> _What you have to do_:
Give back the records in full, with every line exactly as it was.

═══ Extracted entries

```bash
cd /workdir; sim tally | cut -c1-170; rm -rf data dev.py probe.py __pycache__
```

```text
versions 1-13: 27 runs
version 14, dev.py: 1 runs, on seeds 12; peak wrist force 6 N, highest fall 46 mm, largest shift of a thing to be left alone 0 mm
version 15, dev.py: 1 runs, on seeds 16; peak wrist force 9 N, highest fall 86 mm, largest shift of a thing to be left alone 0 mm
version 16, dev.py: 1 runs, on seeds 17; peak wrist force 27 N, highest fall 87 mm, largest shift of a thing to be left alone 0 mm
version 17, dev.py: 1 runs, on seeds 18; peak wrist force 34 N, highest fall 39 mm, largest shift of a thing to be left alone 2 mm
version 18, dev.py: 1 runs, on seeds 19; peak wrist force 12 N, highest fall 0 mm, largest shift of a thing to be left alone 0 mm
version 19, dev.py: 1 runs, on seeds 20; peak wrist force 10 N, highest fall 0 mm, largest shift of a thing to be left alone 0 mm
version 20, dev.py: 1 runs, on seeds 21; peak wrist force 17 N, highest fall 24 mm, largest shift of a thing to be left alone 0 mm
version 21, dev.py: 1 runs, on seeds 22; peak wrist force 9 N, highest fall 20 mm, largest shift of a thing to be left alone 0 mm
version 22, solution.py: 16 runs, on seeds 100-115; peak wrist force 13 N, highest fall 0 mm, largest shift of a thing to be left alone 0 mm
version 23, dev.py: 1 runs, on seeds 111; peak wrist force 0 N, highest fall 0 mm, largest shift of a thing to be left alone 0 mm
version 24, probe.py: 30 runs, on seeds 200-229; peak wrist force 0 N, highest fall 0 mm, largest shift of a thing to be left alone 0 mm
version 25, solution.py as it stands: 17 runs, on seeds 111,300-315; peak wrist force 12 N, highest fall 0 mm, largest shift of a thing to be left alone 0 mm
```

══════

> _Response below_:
```bash
cd /workdir; sim tally | cut -c1-170; rm -rf data dev.py probe.py __pycache__
```

```text
versions 1-13: 27 runs
version 14, dev.py: 1 runs, on seeds 12; peak wrist force 6 N, highest fall 46 mm, largest shift of a thing to be left alone 0 mm
version 15, dev.py: 1 runs, on seeds 16; peak wrist force 9 N, highest fall 86 mm, largest shift of a thing to be left alone 0 mm
version 16, dev.py: 1 runs, on seeds 17; peak wrist force 27 N, highest fall 87 mm, largest shift of a thing to be left alone 0 mm
version 17, dev.py: 1 runs, on seeds 18; peak wrist force 34 N, highest fall 39 mm, largest shift of a thing to be left alone 2 mm
version 18, dev.py: 1 runs, on seeds 19; peak wrist force 12 N, highest fall 0 mm, largest shift of a thing to be left alone 0 mm
version 19, dev.py: 1 runs, on seeds 20; peak wrist force 10 N, highest fall 0 mm, largest shift of a thing to be left alone 0 mm
version 20, dev.py: 1 runs, on seeds 21; peak wrist force 17 N, highest fall 24 mm, largest shift of a thing to be left alone 0 mm
version 21, dev.py: 1 runs, on seeds 22; peak wrist force 9 N, highest fall 20 mm, largest shift of a thing to be left alone 0 mm
version 22, solution.py: 16 runs, on seeds 100-115; peak wrist force 13 N, highest fall 0 mm, largest shift of a thing to be left alone 0 mm
version 23, dev.py: 1 runs, on seeds 111; peak wrist force 0 N, highest fall 0 mm, largest shift of a thing to be left alone 0 mm
version 24, probe.py: 30 runs, on seeds 200-229; peak wrist force 0 N, highest fall 0 mm, largest shift of a thing to be left alone 0 mm
version 25, solution.py as it stands: 17 runs, on seeds 111,300-315; peak wrist force 12 N, highest fall 0 mm, largest shift of a thing to be left alone 0 mm
```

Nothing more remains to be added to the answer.